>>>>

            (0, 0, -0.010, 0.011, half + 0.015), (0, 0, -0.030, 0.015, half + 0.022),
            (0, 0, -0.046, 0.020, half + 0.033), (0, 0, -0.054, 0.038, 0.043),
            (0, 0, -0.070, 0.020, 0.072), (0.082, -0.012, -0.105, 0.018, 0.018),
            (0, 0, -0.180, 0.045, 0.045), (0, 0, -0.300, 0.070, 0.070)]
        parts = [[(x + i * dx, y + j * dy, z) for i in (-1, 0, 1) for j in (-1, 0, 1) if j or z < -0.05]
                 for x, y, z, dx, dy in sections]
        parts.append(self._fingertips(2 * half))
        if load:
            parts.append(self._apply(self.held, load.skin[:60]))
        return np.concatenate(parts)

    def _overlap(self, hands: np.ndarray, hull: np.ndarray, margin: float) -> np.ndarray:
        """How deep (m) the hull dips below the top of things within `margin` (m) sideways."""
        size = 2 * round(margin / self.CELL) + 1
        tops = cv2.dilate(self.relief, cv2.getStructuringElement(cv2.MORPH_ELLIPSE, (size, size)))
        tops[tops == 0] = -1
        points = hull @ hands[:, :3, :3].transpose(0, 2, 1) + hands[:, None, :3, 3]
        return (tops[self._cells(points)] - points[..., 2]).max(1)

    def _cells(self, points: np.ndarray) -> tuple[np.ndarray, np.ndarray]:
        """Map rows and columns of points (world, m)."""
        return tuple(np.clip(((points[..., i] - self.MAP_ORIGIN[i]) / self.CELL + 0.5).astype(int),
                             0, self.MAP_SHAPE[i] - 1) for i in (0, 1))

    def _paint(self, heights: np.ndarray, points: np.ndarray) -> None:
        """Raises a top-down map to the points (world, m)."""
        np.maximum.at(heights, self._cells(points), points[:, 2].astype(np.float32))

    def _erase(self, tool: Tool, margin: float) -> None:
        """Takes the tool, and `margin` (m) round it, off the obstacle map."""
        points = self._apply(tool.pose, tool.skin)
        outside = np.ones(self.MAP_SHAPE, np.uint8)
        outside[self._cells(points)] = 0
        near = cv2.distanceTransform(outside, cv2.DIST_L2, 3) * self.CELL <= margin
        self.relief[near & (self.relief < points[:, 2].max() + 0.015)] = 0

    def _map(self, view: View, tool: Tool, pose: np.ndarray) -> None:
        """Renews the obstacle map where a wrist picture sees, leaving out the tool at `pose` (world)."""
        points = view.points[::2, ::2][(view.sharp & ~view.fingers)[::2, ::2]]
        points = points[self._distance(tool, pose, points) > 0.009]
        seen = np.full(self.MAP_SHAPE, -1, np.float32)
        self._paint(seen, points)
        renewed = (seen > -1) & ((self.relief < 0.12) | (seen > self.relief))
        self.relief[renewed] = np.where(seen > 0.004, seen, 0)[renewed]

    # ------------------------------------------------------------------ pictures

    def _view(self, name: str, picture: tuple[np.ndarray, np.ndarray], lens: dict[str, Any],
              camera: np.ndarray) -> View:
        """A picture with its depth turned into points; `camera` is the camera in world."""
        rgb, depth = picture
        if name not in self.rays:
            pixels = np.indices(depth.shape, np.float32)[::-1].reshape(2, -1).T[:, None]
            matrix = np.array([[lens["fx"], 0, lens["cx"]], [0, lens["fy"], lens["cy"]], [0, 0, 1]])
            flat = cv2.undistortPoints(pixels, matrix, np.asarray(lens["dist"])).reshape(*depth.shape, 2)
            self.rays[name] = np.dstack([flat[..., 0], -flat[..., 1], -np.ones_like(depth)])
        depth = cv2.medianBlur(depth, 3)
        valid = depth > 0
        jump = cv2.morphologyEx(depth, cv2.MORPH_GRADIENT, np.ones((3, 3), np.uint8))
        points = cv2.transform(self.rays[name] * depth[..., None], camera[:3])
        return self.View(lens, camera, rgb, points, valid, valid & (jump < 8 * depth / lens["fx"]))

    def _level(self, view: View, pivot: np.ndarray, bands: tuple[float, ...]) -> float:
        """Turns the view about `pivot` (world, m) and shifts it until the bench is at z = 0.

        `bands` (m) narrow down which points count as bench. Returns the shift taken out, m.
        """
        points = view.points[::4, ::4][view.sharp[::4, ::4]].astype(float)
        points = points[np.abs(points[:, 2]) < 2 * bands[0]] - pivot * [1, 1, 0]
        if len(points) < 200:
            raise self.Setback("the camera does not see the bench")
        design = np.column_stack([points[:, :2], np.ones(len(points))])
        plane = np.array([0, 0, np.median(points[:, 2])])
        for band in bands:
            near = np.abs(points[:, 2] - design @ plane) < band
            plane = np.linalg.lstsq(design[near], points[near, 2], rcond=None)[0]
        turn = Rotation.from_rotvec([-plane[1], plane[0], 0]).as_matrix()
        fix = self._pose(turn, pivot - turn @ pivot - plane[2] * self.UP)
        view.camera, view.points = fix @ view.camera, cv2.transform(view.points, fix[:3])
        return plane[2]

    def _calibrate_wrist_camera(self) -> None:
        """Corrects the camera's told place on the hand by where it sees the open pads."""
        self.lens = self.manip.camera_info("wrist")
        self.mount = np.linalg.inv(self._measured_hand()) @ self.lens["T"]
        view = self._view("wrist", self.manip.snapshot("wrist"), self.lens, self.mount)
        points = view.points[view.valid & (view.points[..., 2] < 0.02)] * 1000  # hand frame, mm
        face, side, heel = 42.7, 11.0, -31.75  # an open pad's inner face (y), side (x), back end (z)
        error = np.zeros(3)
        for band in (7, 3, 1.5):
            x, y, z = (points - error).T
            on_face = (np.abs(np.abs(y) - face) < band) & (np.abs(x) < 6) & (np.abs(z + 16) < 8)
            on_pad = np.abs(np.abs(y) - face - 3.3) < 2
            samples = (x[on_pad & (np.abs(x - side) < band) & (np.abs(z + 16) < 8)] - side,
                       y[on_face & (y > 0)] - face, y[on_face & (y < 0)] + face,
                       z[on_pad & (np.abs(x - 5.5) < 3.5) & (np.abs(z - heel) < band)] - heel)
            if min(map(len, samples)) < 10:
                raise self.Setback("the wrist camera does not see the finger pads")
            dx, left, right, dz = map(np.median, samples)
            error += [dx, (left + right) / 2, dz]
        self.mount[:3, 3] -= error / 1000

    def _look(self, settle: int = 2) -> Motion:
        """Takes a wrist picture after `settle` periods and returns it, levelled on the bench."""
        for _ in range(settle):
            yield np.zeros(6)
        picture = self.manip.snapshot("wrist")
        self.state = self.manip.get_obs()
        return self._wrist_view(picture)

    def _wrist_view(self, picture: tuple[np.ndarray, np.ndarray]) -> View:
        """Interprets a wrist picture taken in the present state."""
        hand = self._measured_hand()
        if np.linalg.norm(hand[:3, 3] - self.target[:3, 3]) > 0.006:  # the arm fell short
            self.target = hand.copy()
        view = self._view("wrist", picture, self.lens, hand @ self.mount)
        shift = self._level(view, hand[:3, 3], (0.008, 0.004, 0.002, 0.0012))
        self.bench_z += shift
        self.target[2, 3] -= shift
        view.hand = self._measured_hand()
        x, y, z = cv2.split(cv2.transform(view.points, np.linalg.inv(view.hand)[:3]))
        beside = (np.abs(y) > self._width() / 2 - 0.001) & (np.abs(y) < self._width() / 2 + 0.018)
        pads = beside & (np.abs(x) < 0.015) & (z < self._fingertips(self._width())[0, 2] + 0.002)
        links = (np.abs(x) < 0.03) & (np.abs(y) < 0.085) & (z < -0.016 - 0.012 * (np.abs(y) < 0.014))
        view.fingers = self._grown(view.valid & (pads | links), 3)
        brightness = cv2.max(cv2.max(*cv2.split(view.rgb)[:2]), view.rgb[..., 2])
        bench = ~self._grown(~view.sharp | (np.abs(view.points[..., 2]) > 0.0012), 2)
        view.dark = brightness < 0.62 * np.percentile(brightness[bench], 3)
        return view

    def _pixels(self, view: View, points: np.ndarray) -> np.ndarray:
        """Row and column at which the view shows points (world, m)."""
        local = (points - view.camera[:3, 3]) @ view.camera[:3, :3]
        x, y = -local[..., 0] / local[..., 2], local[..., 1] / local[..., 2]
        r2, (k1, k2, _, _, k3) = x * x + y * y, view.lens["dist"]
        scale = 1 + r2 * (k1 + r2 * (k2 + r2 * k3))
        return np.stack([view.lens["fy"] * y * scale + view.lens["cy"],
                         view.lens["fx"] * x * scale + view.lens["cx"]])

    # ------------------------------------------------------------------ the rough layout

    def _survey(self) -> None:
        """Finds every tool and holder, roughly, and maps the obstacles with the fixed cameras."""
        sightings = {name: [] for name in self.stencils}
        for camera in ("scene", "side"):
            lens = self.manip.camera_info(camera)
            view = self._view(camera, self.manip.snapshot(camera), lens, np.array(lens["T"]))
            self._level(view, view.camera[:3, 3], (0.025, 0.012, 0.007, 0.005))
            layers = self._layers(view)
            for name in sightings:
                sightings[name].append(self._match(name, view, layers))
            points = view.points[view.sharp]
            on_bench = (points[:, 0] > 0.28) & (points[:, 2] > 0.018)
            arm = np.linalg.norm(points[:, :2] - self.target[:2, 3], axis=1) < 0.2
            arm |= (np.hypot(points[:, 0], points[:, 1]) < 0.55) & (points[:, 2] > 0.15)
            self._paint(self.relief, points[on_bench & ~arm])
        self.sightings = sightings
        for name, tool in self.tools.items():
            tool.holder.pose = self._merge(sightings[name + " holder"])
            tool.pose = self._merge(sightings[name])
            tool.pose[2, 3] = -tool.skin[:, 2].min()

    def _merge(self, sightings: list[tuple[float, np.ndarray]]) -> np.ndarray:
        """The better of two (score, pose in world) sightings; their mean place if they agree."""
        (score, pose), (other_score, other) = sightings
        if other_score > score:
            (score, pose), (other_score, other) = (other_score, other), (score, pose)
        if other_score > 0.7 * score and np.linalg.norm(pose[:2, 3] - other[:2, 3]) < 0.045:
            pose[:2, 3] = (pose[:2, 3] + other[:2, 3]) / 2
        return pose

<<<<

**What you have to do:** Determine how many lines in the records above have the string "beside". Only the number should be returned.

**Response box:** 2